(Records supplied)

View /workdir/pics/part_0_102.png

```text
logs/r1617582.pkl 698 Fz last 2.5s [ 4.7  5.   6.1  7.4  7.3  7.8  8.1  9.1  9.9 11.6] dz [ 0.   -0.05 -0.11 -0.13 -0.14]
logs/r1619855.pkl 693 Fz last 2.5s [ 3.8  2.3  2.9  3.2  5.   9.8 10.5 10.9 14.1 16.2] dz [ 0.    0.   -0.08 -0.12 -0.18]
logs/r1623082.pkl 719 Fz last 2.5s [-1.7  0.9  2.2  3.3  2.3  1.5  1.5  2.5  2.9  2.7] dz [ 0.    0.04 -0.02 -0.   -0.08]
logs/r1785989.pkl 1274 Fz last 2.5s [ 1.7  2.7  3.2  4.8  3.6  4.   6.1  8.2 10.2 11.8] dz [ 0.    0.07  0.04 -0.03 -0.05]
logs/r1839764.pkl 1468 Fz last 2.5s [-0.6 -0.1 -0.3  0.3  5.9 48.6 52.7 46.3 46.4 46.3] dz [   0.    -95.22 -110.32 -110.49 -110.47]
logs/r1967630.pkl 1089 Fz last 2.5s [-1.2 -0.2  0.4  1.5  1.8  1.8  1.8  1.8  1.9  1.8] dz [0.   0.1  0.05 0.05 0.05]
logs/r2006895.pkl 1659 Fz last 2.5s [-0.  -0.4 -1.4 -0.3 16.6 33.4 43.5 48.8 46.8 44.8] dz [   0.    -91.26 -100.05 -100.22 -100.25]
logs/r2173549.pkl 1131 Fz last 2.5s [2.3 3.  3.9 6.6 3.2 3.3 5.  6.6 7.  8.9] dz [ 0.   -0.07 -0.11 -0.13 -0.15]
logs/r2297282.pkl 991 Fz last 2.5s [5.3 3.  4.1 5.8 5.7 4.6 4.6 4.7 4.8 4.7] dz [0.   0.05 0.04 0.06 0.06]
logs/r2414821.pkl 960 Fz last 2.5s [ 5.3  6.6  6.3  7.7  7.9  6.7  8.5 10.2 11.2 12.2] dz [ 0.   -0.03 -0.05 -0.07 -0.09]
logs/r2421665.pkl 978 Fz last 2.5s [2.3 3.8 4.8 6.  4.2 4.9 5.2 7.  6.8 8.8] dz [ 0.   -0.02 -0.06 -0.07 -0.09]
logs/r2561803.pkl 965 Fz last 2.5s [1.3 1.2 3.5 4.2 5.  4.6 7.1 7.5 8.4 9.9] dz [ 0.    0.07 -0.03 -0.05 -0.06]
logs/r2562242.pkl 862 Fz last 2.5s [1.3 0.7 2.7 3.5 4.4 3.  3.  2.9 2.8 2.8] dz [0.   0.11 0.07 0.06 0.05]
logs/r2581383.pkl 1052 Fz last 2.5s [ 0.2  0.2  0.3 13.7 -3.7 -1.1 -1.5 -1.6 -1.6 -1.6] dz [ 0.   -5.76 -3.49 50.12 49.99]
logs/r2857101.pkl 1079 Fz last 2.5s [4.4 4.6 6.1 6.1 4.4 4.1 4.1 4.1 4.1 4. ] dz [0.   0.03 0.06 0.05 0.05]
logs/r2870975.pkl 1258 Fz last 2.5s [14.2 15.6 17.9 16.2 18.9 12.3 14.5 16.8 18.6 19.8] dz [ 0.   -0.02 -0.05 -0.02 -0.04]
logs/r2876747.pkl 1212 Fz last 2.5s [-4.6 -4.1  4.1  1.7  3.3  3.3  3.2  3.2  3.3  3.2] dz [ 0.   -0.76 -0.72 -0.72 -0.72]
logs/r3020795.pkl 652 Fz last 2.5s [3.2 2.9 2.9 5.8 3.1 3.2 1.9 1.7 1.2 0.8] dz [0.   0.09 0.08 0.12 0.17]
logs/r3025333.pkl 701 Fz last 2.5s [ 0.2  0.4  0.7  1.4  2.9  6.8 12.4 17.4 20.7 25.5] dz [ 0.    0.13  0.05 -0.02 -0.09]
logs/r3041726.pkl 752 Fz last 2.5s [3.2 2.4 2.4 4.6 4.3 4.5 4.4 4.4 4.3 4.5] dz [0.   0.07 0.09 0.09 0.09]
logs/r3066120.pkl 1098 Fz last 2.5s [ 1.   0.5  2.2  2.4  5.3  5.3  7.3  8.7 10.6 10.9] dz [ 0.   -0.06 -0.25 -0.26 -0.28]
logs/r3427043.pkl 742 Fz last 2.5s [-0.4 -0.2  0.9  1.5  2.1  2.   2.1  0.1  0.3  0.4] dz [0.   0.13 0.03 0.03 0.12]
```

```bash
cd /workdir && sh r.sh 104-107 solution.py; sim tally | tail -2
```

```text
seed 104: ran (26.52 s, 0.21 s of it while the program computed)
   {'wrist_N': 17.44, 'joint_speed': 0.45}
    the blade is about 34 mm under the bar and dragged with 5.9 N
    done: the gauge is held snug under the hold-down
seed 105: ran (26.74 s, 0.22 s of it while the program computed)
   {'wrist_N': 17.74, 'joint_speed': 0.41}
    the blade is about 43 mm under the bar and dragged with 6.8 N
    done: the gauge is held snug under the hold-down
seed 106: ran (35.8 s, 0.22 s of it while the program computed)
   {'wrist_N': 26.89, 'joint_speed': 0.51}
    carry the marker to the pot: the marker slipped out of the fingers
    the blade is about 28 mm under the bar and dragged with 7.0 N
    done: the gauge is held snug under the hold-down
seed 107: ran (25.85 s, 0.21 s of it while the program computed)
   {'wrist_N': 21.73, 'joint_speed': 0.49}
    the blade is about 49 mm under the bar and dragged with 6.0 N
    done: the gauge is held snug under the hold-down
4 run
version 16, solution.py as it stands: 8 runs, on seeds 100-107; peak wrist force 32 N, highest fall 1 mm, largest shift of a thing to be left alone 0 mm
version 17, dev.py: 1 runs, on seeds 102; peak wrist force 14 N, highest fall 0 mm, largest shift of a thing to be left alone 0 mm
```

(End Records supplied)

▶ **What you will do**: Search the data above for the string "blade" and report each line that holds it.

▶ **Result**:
    the blade is about 34 mm under the bar and dragged with 5.9 N
    the blade is about 43 mm under the bar and dragged with 6.8 N
    the blade is about 28 mm under the bar and dragged with 7.0 N
    the blade is about 49 mm under the bar and dragged with 6.0 N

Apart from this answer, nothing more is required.